Senator ANDERSON (New South Wales) (Minister for Customs and Excise) . - I move -

That the Bill be now read a second time.

The purpose of this Bill is to provide for the payment of fees in respect of licences for commercial television stations. I will later introduce Bills to provide for the payment of fees in respect of licences for commercial broadcasting stations; to repeal the existing Broadcasting and Television Stations Licence Fees Act 1956; and to amend, inter aiia, section 106. of the Broadcasting and Television Act 1942-1963, as amended by the Broadcasting and Television Act 1964. The fees payable for licences in respect of both broadcasting and television stations are at present laid down in the Broadcasting and Television Stations Licence Fees Act 1956, which it is now proposed to repeal. The annual fee payable by a licensee is £25 in the case of a broadcasting station and £100 in the case of a television station plus, in each case, 1% of the gross earnings of the station " in respect of the broadcasting or televising of advertisements or other matter ".

The provisions of the Act of 1956, the year in which television was introduced, were, of necessity, framed in the light of experience with the broadcasting services and the manner in which, at that time, it was envisaged that the television station licensees would conduct their operations. Experience has, however, since shown that it is virtually impossible to assess properly the licence fee in respect of television stations on the basis now prescribed - that is, on the basis of the " sale of station time ".

I should here explain to the Senate that broadcasting and television stations earn revenue in two ways - (a) in the case of sessions sponsored by an advertiser, partly by selling the programme itself to the advertiser and partly, but as a separate transaction, by selling the advertiser station time to put the programme on the air; and (b) in the case of unsponsored sessions, by selling station time to spot advertisers, the station itself meeting the cost of the programme, but taking this into account in fixing the price to advertisers for spots during the session. Licensees of commercial television stations have, in arriving at their gross earnings for licence fee purposes, adopted the practice of excluding not only the amounts paid by advertisers for programmes in sponsored sessions, but also an estimated amount of the revenue received from spot advertising in unsponsored programmes, as representing the cost of programmes with which the spot advertising is associated. The deductions from spot advertising revenue are being made on the basis of arbitrary and varying proportions which the Board has no way of controlling.

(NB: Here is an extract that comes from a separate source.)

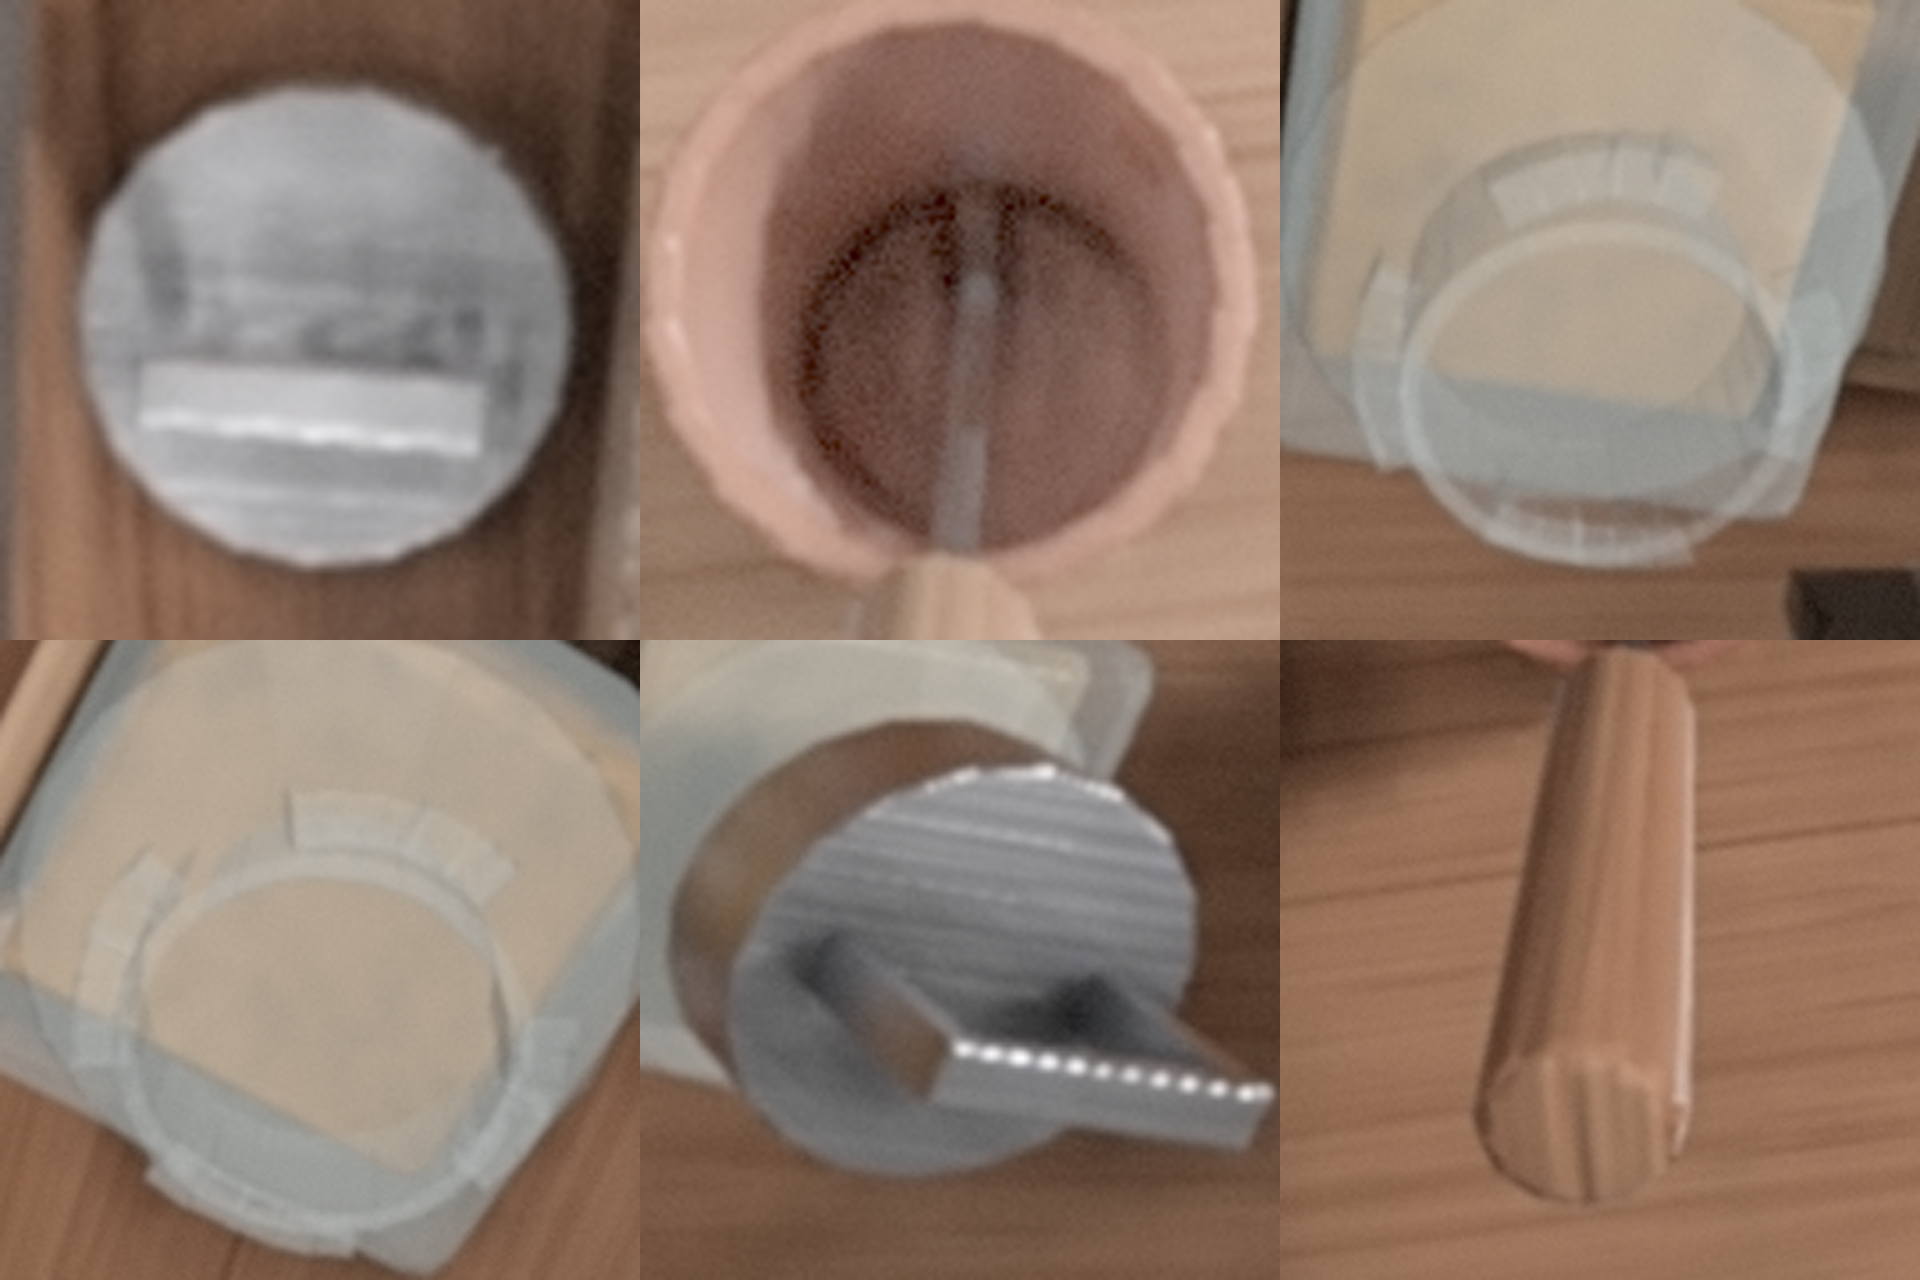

Honorable senator will, no doubt, agree that it is desirable, from all points of view, that the basts of assessment of licence fees should be clearly defined and capable of ready determination. After considering the various possibilities it has been decided to adopt what may be termed an " advertising receipts " basis of assessment, the view being taken that the fee should be assessed on a station's turnover and be a first charge on revenue. Such a basis is, also, directly related to thc main business activity deriving from the grant of the licence, that is, the selling of advertising. On this basis of assessment the licence fee would be payable on all revenue received from advertisers by a licensee with respect to the broadcasting or televising of advertisements, extending to cover both station time and payments for programmes. In clause 4 of the Bill, " gross earnings " are defined accordingly. It follows that all revenue, both from spot advertising and from sponsored advertising, would be subject to licence fee including revenue from the sale of station time and from programme sales. I direct the attention of honorable senators to the fact that the definition of " gross earnings " specifically excludes earnings from the production of filmed advertisements. It is known that some organisations closely related to licensee companies perform such work on behalf of advertisers as a commercial activity separate from the licensees' normal business of operating a television station. If this exclusion were not made, licensees' earnings from this source could be subject to licence fees, pursuant to clause 7 of the Bill relating to the diversion of revenue to related organisations. This did not seem appropriate.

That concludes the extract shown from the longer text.